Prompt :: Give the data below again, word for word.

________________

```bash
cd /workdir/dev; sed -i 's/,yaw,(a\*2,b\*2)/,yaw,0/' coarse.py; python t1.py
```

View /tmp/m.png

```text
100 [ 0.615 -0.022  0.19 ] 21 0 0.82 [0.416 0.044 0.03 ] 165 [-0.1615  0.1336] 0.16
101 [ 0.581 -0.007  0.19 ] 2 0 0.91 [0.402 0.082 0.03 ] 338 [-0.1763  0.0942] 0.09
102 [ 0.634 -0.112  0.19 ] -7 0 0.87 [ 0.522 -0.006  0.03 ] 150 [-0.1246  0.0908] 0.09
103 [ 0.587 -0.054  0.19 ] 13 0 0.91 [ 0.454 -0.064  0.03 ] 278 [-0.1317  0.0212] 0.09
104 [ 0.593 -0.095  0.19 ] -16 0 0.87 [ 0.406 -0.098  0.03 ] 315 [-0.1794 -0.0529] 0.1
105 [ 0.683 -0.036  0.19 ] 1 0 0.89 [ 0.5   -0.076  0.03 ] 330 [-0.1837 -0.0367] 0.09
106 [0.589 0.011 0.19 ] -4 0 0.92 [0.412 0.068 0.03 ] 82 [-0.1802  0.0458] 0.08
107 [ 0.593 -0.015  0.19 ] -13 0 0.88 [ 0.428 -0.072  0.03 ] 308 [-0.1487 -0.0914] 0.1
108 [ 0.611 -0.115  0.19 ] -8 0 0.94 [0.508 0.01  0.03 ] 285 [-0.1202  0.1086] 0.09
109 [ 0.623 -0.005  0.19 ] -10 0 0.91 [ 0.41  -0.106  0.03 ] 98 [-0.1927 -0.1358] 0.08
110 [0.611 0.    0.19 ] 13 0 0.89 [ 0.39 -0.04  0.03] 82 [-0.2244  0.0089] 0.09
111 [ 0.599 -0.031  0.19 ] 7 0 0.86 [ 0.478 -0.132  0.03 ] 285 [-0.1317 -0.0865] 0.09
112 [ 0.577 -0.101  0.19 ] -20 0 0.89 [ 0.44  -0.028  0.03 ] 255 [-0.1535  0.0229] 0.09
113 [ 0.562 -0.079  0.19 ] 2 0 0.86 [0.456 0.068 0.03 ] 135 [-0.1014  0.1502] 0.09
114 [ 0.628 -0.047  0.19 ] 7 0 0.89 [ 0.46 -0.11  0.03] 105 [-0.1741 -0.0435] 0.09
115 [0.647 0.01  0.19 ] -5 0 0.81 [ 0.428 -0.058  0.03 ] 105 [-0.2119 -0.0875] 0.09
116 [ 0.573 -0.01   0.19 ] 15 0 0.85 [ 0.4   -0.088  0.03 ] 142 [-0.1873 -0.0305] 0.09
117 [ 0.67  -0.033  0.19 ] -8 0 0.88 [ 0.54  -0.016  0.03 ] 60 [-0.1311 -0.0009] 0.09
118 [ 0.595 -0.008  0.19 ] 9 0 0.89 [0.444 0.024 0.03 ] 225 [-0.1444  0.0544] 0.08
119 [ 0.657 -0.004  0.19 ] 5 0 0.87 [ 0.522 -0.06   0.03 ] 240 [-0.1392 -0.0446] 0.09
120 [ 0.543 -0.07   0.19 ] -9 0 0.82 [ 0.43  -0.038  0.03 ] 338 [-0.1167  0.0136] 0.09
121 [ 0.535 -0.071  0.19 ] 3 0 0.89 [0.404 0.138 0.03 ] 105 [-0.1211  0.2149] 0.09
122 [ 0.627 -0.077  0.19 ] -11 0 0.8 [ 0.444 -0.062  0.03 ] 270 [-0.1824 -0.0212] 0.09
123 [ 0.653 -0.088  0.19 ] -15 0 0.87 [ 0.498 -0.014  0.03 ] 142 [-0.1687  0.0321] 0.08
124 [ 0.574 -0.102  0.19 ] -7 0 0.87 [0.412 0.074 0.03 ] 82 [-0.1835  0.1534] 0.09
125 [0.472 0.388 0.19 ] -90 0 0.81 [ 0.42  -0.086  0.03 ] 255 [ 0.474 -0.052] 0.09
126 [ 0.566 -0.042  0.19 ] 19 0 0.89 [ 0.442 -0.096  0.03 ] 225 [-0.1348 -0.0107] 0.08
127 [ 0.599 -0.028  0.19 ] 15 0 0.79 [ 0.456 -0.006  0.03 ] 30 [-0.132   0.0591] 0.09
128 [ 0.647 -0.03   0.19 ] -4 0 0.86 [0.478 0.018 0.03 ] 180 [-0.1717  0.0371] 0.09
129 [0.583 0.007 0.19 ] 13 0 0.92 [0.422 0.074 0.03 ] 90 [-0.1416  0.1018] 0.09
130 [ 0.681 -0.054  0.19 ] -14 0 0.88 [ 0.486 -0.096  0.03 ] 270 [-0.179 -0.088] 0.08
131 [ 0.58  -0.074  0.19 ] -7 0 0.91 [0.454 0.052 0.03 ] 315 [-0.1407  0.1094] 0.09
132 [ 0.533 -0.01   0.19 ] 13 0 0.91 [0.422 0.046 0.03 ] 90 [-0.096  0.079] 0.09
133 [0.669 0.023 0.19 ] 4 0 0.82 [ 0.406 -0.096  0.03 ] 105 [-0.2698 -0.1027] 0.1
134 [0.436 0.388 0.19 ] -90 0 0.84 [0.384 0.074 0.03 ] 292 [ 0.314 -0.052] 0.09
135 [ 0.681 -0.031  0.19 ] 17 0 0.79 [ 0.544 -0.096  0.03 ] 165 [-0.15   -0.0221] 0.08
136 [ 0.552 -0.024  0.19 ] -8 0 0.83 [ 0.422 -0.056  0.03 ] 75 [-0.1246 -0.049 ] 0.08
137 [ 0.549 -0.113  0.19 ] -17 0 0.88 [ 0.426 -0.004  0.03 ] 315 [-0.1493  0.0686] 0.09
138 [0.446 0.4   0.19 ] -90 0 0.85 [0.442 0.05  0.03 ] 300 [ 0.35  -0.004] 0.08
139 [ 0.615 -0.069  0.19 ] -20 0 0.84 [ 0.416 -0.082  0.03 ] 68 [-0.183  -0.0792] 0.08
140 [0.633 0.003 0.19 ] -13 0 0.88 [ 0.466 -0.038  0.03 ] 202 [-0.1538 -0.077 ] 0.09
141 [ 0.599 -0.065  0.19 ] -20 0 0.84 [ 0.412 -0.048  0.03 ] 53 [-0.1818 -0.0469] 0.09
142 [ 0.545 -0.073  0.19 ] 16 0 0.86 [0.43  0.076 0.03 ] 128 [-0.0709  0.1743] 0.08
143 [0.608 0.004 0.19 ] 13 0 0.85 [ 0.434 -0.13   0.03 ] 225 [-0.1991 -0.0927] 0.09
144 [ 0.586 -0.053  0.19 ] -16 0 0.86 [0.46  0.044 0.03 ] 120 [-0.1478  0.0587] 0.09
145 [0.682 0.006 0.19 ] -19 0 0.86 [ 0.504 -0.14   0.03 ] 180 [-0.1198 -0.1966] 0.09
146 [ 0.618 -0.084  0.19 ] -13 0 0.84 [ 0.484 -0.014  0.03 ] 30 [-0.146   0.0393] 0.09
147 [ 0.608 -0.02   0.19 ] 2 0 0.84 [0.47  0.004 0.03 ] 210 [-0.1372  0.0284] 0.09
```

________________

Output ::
```bash
cd /workdir/dev; sed -i 's/,yaw,(a\*2,b\*2)/,yaw,0/' coarse.py; python t1.py
```

View /tmp/m.png

```text
100 [ 0.615 -0.022  0.19 ] 21 0 0.82 [0.416 0.044 0.03 ] 165 [-0.1615  0.1336] 0.16
101 [ 0.581 -0.007  0.19 ] 2 0 0.91 [0.402 0.082 0.03 ] 338 [-0.1763  0.0942] 0.09
102 [ 0.634 -0.112  0.19 ] -7 0 0.87 [ 0.522 -0.006  0.03 ] 150 [-0.1246  0.0908] 0.09
103 [ 0.587 -0.054  0.19 ] 13 0 0.91 [ 0.454 -0.064  0.03 ] 278 [-0.1317  0.0212] 0.09
104 [ 0.593 -0.095  0.19 ] -16 0 0.87 [ 0.406 -0.098  0.03 ] 315 [-0.1794 -0.0529] 0.1
105 [ 0.683 -0.036  0.19 ] 1 0 0.89 [ 0.5   -0.076  0.03 ] 330 [-0.1837 -0.0367] 0.09
106 [0.589 0.011 0.19 ] -4 0 0.92 [0.412 0.068 0.03 ] 82 [-0.1802  0.0458] 0.08
107 [ 0.593 -0.015  0.19 ] -13 0 0.88 [ 0.428 -0.072  0.03 ] 308 [-0.1487 -0.0914] 0.1
108 [ 0.611 -0.115  0.19 ] -8 0 0.94 [0.508 0.01  0.03 ] 285 [-0.1202  0.1086] 0.09
109 [ 0.623 -0.005  0.19 ] -10 0 0.91 [ 0.41  -0.106  0.03 ] 98 [-0.1927 -0.1358] 0.08
110 [0.611 0.    0.19 ] 13 0 0.89 [ 0.39 -0.04  0.03] 82 [-0.2244  0.0089] 0.09
111 [ 0.599 -0.031  0.19 ] 7 0 0.86 [ 0.478 -0.132  0.03 ] 285 [-0.1317 -0.0865] 0.09
112 [ 0.577 -0.101  0.19 ] -20 0 0.89 [ 0.44  -0.028  0.03 ] 255 [-0.1535  0.0229] 0.09
113 [ 0.562 -0.079  0.19 ] 2 0 0.86 [0.456 0.068 0.03 ] 135 [-0.1014  0.1502] 0.09
114 [ 0.628 -0.047  0.19 ] 7 0 0.89 [ 0.46 -0.11  0.03] 105 [-0.1741 -0.0435] 0.09
115 [0.647 0.01  0.19 ] -5 0 0.81 [ 0.428 -0.058  0.03 ] 105 [-0.2119 -0.0875] 0.09
116 [ 0.573 -0.01   0.19 ] 15 0 0.85 [ 0.4   -0.088  0.03 ] 142 [-0.1873 -0.0305] 0.09
117 [ 0.67  -0.033  0.19 ] -8 0 0.88 [ 0.54  -0.016  0.03 ] 60 [-0.1311 -0.0009] 0.09
118 [ 0.595 -0.008  0.19 ] 9 0 0.89 [0.444 0.024 0.03 ] 225 [-0.1444  0.0544] 0.08
119 [ 0.657 -0.004  0.19 ] 5 0 0.87 [ 0.522 -0.06   0.03 ] 240 [-0.1392 -0.0446] 0.09
120 [ 0.543 -0.07   0.19 ] -9 0 0.82 [ 0.43  -0.038  0.03 ] 338 [-0.1167  0.0136] 0.09
121 [ 0.535 -0.071  0.19 ] 3 0 0.89 [0.404 0.138 0.03 ] 105 [-0.1211  0.2149] 0.09
122 [ 0.627 -0.077  0.19 ] -11 0 0.8 [ 0.444 -0.062  0.03 ] 270 [-0.1824 -0.0212] 0.09
123 [ 0.653 -0.088  0.19 ] -15 0 0.87 [ 0.498 -0.014  0.03 ] 142 [-0.1687  0.0321] 0.08
124 [ 0.574 -0.102  0.19 ] -7 0 0.87 [0.412 0.074 0.03 ] 82 [-0.1835  0.1534] 0.09
125 [0.472 0.388 0.19 ] -90 0 0.81 [ 0.42  -0.086  0.03 ] 255 [ 0.474 -0.052] 0.09
126 [ 0.566 -0.042  0.19 ] 19 0 0.89 [ 0.442 -0.096  0.03 ] 225 [-0.1348 -0.0107] 0.08
127 [ 0.599 -0.028  0.19 ] 15 0 0.79 [ 0.456 -0.006  0.03 ] 30 [-0.132   0.0591] 0.09
128 [ 0.647 -0.03   0.19 ] -4 0 0.86 [0.478 0.018 0.03 ] 180 [-0.1717  0.0371] 0.09
129 [0.583 0.007 0.19 ] 13 0 0.92 [0.422 0.074 0.03 ] 90 [-0.1416  0.1018] 0.09
130 [ 0.681 -0.054  0.19 ] -14 0 0.88 [ 0.486 -0.096  0.03 ] 270 [-0.179 -0.088] 0.08
131 [ 0.58  -0.074  0.19 ] -7 0 0.91 [0.454 0.052 0.03 ] 315 [-0.1407  0.1094] 0.09
132 [ 0.533 -0.01   0.19 ] 13 0 0.91 [0.422 0.046 0.03 ] 90 [-0.096  0.079] 0.09
133 [0.669 0.023 0.19 ] 4 0 0.82 [ 0.406 -0.096  0.03 ] 105 [-0.2698 -0.1027] 0.1
134 [0.436 0.388 0.19 ] -90 0 0.84 [0.384 0.074 0.03 ] 292 [ 0.314 -0.052] 0.09
135 [ 0.681 -0.031  0.19 ] 17 0 0.79 [ 0.544 -0.096  0.03 ] 165 [-0.15   -0.0221] 0.08
136 [ 0.552 -0.024  0.19 ] -8 0 0.83 [ 0.422 -0.056  0.03 ] 75 [-0.1246 -0.049 ] 0.08
137 [ 0.549 -0.113  0.19 ] -17 0 0.88 [ 0.426 -0.004  0.03 ] 315 [-0.1493  0.0686] 0.09
138 [0.446 0.4   0.19 ] -90 0 0.85 [0.442 0.05  0.03 ] 300 [ 0.35  -0.004] 0.08
139 [ 0.615 -0.069  0.19 ] -20 0 0.84 [ 0.416 -0.082  0.03 ] 68 [-0.183  -0.0792] 0.08
140 [0.633 0.003 0.19 ] -13 0 0.88 [ 0.466 -0.038  0.03 ] 202 [-0.1538 -0.077 ] 0.09
141 [ 0.599 -0.065  0.19 ] -20 0 0.84 [ 0.412 -0.048  0.03 ] 53 [-0.1818 -0.0469] 0.09
142 [ 0.545 -0.073  0.19 ] 16 0 0.86 [0.43  0.076 0.03 ] 128 [-0.0709  0.1743] 0.08
143 [0.608 0.004 0.19 ] 13 0 0.85 [ 0.434 -0.13   0.03 ] 225 [-0.1991 -0.0927] 0.09
144 [ 0.586 -0.053  0.19 ] -16 0 0.86 [0.46  0.044 0.03 ] 120 [-0.1478  0.0587] 0.09
145 [0.682 0.006 0.19 ] -19 0 0.86 [ 0.504 -0.14   0.03 ] 180 [-0.1198 -0.1966] 0.09
146 [ 0.618 -0.084  0.19 ] -13 0 0.84 [ 0.484 -0.014  0.03 ] 30 [-0.146   0.0393] 0.09
147 [ 0.608 -0.02   0.19 ] 2 0 0.84 [0.47  0.004 0.03 ] 210 [-0.1372  0.0284] 0.09
```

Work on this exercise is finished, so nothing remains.